Né au Caire en 1937, Sonallah Ibrahim s'est imposé comme l'une des voix les plus critiques du monde arabe postcolonial, explorant avec audace les tensions politiques, sociales et économiques de son époque. Tout au long de sa carrière, il a dénoncé la répression, les soubresauts politiques, le néolibéralisme et l'hégémonie occidentale, en particulier dans son pays natal.
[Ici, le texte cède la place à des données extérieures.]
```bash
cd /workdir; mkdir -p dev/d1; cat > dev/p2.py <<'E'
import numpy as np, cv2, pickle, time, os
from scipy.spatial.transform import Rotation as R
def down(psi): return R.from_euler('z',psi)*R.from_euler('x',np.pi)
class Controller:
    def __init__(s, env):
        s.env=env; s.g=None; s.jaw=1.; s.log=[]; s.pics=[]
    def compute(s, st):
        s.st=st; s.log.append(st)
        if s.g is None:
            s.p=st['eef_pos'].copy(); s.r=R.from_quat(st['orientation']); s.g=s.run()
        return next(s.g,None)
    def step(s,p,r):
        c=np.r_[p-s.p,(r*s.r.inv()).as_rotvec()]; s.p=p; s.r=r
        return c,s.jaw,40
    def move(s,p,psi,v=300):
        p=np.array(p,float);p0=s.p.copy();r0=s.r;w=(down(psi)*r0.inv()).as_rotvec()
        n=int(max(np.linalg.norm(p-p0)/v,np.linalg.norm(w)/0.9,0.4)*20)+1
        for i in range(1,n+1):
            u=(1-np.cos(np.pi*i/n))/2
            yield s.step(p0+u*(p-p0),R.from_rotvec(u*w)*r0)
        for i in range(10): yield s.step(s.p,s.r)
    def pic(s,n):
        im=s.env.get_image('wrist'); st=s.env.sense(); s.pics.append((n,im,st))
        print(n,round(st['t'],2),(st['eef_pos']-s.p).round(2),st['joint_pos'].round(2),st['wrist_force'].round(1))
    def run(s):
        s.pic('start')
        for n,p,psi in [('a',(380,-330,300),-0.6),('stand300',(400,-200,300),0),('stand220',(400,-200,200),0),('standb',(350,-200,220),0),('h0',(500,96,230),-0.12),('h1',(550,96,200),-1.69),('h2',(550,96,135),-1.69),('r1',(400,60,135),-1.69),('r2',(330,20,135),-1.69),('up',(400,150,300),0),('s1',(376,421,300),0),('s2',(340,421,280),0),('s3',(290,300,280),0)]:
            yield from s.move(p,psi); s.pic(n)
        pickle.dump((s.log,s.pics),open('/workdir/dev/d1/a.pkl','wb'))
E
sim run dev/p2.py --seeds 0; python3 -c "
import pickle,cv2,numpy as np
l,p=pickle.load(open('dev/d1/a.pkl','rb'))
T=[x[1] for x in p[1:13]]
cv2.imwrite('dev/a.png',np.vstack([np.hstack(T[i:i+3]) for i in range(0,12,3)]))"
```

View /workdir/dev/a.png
Son style épuré, proche du reportage, a franchi les frontières, ses romans étant traduits en plusieurs langues, dont l'anglais et le français.

Son œuvre la plus célèbre, Zaat (1992), retrace l'histoire contemporaine de l'Égypte, de la chute de la monarchie en 1952 aux années Moubarak, à travers le regard d'une femme de la classe moyenne. Adapté à l'écran en 2013, ce récit a trouvé un écho particulier auprès de la jeunesse égyptienne, marquée par le Printemps arabe de 2011.

Une plume critique et engagée

Écrivain frondeur, Ibrahim a payé cher ses convictions politiques. Sous le régime de Gamal Abdel Nasser, ses engagements de gauche lui valent cinq années de prison, expérience qui inspire son premier roman, Cette odeur-là (1966), longtemps interdit. En 2003, il refuse un prestigieux prix littéraire du gouvernement Moubarak, dénonçant un pouvoir qui, selon lui, "opprime son peuple, entretient la corruption et tolère la présence d'un ambassadeur israélien alors qu'Israël tue et viole", en référence aux abus présumés commis dans les Territoires palestiniens pendant la deuxième intifada.

Au fil des décennies, Sonallah Ibrahim a bâti une œuvre dense et variée, mêlant satire, mémoire personnelle et chronique sociale. Parmi ses titres marquants figurent Le Comité (1981), satire kafkaïenne de la bureaucratie et de la surveillance, et Le Petit Voyeur (2007), récit semi-autobiographique évoquant son enfance durant la Seconde Guerre mondiale. Sa disparition laisse un vide considérable dans le paysage littéraire égyptien et arabe, où il restera comme l'un des témoins les plus lucides et intransigeants de son temps.